又走出几里,四下仍是荒野,隔着丛生的野草,眉间尺隐约看见一处明暗交替的火光,他稳了稳手中的巨剑,缓下脚步慢慢向亮处挪去。挪至近处,他俯身蹲下拨开杂草,只见几个披发男子围着篝火,其中三人身穿白色麻衣,下摆将将没过膝盖,分别有铜头长枪、短刺匕首和一把木杆双刃尖枪傍身,其余二人赤裸上身,斜挎石制长弓,手边各是一堆三棱石镞。
还从未见过如此粗劣的兵刃,这些人是什么来头。眉间尺解开发尾的束绳,将石上的灰往脸上一抹,卸下身上的麻袍准备上前问路。还未行出几步,脚下传来一声铮鸣,手中的巨剑把隐没在草丛里的暗石撞了个粉碎,几乎与此同时,两枚三棱石镞从眉间尺眼前飞过。
“什么人?!”其中一个赤身男子厉声喝道。
“手下留情!在下途经此地,失了方向,见有火光前来问路。
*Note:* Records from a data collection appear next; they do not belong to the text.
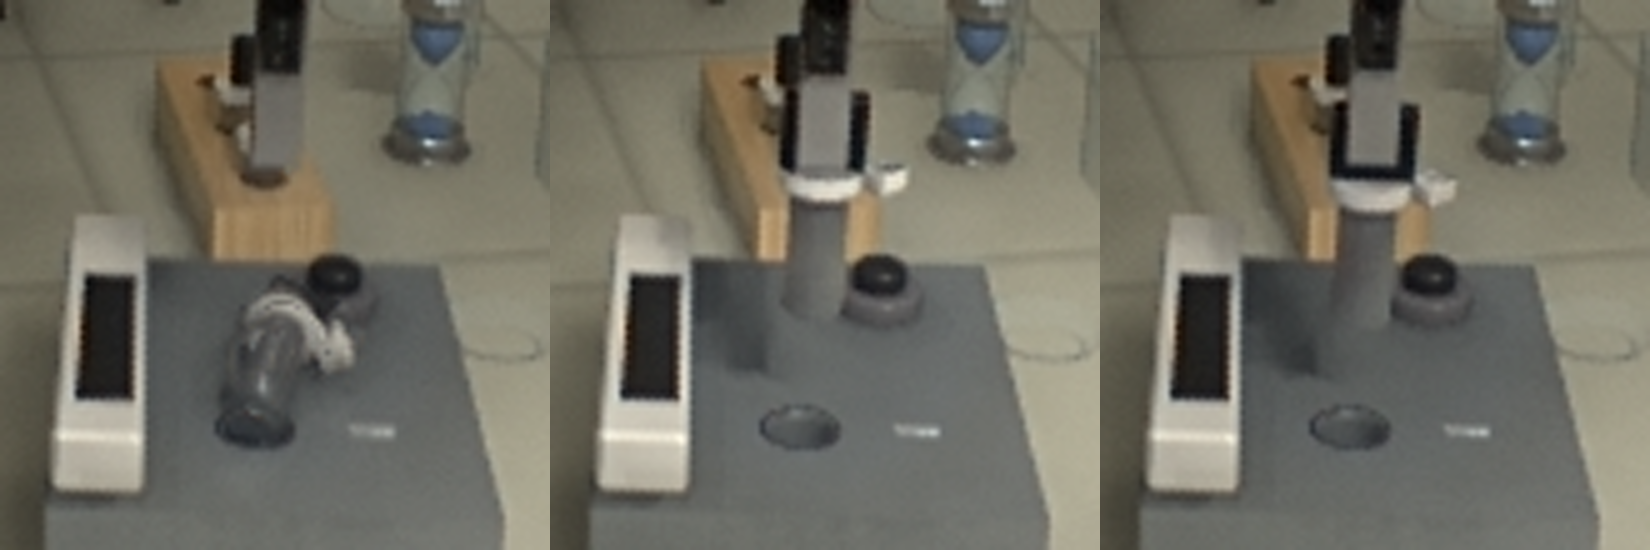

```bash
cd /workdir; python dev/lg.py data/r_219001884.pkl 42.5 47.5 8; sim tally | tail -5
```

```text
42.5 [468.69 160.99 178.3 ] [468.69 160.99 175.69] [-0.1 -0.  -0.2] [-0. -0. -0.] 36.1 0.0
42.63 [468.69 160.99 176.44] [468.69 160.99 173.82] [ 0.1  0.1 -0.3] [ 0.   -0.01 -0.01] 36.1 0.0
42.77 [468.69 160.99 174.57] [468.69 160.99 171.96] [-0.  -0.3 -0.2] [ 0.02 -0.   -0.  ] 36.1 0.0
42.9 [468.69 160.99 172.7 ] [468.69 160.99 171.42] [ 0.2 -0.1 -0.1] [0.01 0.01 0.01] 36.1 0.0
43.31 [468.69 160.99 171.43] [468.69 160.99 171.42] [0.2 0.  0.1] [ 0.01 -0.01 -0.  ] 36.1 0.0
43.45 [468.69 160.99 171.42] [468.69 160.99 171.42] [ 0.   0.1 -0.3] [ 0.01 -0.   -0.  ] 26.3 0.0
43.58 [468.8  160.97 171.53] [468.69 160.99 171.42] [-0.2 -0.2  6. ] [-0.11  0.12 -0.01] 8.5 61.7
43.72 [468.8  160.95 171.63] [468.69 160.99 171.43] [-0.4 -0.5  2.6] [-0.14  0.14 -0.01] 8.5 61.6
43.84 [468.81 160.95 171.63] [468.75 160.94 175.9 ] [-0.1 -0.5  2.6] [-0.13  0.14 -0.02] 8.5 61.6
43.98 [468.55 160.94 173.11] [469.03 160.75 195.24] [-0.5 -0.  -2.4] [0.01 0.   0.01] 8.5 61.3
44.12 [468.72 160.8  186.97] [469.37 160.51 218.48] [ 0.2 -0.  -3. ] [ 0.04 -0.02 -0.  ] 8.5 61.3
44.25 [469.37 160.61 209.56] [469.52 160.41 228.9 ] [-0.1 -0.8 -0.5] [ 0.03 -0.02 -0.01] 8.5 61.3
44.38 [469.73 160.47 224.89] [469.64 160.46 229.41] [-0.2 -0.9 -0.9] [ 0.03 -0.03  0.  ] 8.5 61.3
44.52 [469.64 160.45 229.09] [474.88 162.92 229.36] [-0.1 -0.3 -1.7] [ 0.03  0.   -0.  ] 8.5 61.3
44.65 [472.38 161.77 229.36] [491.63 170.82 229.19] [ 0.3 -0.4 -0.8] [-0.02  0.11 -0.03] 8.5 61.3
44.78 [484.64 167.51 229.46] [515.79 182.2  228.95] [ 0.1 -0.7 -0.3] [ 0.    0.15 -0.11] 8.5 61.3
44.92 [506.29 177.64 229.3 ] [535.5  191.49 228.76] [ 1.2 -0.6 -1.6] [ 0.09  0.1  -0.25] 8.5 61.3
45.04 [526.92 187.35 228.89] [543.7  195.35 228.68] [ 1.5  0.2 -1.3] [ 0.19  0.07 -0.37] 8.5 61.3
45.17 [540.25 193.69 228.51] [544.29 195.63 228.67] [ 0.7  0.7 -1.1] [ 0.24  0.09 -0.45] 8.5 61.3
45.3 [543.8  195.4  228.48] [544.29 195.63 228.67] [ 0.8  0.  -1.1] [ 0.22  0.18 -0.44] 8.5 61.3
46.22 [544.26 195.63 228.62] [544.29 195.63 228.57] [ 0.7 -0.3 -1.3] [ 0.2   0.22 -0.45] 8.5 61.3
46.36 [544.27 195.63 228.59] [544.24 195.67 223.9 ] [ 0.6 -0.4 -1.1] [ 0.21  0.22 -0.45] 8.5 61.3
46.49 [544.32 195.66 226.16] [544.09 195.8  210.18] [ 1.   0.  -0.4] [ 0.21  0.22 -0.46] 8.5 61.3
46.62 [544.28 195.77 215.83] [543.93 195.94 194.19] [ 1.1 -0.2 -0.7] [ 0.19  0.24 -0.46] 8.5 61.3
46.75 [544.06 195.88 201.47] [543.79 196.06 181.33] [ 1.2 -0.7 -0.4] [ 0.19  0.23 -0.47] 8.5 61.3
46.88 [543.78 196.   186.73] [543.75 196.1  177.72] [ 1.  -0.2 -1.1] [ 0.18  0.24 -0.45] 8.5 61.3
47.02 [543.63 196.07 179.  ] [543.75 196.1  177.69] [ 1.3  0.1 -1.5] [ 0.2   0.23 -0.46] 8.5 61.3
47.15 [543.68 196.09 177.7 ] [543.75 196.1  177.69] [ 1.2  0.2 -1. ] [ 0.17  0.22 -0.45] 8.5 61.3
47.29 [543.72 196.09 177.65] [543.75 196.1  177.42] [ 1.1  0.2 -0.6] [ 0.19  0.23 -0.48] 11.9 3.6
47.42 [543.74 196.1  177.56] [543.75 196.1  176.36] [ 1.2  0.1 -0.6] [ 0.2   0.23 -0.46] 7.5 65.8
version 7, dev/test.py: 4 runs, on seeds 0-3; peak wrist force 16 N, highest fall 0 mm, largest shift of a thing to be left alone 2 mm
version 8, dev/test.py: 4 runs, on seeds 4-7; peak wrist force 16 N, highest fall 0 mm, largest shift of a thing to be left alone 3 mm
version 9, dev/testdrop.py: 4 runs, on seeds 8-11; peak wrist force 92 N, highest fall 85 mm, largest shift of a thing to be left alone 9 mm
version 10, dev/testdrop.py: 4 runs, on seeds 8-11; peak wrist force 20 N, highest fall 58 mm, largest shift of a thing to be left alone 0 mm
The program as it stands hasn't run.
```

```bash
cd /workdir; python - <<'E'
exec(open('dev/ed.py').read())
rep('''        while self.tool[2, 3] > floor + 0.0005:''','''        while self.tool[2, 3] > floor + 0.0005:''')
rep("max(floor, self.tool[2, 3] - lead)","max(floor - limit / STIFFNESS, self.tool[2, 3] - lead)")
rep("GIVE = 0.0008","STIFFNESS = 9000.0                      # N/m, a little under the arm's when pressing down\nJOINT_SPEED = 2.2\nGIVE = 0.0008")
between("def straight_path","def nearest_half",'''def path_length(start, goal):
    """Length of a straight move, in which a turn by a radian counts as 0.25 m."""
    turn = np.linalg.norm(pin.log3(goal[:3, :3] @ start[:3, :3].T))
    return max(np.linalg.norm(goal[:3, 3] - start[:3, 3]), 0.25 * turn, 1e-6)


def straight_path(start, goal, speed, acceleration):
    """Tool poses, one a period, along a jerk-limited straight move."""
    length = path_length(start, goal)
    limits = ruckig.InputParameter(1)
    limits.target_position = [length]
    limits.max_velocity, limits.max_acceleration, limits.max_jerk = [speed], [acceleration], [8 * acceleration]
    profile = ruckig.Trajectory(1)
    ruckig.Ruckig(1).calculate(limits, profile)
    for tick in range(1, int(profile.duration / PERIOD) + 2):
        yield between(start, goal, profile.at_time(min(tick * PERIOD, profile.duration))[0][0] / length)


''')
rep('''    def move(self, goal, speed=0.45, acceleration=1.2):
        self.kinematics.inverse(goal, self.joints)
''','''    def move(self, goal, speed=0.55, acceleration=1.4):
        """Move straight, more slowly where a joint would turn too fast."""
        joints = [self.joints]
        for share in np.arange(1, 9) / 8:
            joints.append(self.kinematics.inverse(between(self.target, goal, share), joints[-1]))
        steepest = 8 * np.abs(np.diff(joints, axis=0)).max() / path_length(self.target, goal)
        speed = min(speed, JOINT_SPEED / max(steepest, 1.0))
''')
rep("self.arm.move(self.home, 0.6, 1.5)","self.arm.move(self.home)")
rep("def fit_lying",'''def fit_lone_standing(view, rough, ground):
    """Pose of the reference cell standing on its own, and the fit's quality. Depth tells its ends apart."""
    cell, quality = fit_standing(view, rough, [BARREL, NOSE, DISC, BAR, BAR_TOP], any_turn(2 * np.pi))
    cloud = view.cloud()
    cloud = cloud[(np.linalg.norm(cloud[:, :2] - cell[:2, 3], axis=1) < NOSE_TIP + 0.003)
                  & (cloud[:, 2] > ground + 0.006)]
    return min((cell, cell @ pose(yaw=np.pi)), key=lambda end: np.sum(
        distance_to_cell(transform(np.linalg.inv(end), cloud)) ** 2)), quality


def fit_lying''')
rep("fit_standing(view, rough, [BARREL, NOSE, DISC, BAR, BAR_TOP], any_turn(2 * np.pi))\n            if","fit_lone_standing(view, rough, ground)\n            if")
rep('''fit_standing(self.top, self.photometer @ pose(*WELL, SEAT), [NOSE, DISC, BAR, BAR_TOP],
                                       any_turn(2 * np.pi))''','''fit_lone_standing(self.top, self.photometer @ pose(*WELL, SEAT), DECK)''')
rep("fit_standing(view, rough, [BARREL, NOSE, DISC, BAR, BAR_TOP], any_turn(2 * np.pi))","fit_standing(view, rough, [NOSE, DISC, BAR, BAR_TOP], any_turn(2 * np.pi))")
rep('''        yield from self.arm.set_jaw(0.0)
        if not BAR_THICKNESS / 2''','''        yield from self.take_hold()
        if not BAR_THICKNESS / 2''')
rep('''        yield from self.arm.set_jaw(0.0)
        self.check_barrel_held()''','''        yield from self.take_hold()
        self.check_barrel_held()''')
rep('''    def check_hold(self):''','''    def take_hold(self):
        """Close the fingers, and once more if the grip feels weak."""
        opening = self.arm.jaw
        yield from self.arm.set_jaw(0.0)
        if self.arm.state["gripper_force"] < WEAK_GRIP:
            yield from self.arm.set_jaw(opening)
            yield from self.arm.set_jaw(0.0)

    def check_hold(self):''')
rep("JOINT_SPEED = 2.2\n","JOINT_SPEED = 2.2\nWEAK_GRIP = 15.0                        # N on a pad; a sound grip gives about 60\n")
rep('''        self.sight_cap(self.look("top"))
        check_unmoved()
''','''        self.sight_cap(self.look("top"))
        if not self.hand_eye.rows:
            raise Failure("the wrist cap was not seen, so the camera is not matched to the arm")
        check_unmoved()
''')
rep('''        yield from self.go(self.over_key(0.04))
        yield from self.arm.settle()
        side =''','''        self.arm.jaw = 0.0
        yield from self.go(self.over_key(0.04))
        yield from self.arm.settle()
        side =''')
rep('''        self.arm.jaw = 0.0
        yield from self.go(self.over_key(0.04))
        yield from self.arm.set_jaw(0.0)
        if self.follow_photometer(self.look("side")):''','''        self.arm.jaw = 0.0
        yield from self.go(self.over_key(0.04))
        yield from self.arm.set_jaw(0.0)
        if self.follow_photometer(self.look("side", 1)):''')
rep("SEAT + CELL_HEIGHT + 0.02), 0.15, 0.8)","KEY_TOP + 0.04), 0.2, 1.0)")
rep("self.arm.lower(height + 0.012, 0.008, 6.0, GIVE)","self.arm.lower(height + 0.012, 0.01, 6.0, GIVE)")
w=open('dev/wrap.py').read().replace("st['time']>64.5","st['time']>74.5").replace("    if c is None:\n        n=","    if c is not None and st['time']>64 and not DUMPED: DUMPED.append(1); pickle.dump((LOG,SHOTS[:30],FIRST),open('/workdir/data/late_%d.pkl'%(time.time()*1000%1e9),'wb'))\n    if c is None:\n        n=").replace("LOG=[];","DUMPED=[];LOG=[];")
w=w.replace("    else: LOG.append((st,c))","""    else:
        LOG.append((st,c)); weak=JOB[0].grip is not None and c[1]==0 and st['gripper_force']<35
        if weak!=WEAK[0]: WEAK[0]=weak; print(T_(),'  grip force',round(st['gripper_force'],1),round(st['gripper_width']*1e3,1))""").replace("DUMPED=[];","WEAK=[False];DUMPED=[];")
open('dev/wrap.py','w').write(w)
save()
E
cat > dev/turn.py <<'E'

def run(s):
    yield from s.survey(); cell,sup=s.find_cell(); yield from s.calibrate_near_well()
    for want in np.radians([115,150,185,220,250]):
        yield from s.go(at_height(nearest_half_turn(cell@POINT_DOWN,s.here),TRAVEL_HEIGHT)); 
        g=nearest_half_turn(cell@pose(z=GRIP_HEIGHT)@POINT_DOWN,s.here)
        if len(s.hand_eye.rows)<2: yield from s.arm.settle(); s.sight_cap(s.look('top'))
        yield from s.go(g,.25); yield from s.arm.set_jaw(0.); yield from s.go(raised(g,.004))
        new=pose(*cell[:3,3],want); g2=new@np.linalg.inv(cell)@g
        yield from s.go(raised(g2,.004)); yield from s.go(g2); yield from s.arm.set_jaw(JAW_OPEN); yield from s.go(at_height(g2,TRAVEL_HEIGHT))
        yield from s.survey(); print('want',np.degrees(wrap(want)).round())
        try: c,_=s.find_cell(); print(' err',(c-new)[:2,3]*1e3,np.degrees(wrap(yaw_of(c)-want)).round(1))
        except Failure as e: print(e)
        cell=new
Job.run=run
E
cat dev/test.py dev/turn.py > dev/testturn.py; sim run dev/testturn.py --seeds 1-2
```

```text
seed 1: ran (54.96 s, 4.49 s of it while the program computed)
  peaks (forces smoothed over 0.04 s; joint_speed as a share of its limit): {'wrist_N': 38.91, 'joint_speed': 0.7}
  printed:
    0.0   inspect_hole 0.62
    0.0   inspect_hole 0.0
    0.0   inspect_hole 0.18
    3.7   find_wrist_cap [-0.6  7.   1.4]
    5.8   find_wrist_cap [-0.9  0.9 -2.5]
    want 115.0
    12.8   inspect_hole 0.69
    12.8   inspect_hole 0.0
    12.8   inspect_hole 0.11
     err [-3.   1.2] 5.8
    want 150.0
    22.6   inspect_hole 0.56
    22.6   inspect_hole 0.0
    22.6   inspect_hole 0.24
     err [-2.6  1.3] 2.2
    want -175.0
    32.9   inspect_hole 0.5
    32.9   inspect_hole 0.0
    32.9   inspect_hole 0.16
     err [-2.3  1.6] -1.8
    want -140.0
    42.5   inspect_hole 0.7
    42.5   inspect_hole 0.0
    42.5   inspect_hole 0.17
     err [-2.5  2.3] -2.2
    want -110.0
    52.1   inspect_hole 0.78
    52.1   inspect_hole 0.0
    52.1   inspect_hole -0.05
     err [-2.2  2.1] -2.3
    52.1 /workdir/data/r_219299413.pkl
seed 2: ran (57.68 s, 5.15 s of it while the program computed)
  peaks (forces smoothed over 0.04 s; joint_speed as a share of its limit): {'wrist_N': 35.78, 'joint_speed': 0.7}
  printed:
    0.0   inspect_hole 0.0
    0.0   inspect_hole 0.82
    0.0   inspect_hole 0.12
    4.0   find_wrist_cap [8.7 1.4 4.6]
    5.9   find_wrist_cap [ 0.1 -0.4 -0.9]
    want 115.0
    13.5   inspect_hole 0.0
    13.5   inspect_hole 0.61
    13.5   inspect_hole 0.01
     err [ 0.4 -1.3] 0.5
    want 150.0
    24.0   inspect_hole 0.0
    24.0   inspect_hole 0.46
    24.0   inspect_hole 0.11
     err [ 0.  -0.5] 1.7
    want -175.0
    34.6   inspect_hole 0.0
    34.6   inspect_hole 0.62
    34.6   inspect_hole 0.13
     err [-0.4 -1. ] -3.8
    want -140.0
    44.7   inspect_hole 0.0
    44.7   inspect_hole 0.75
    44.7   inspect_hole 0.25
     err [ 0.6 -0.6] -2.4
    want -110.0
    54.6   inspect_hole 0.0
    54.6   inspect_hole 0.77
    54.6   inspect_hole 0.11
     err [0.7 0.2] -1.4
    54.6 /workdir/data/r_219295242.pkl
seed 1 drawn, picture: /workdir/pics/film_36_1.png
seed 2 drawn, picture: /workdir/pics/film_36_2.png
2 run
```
”眉间尺停在原地不敢再动,眼见男子的弓又要拉满,急忙高声喊道。
赤身男子见眉间尺同是披发赤膊,回过头去与四人对了眼色,将满弦泄去,抬手示意眉间尺向前。
行至篝火处,火光之下,眉间尺发现赤身男子的颈脖、后背满是野兽扑咬留下的伤痕,而另一名白衣男子的衣袖在风里飘摇,显然是失了一条手臂。
眉间尺见众人没有敌意,便席地坐下。
“你从姜水回来,可有见到那赤皮黑络琉璃眼的怪物?”独臂男子率先发问,随后目光落在眉间尺右手的巨剑上。
姜水?
“哈哈,岳垚你可真爱说笑,这小子要是见着那家伙,不出几秒怕是骨头都不剩了。”没等眉间尺应声,浑身是伤的赤身男子先是笑了起来。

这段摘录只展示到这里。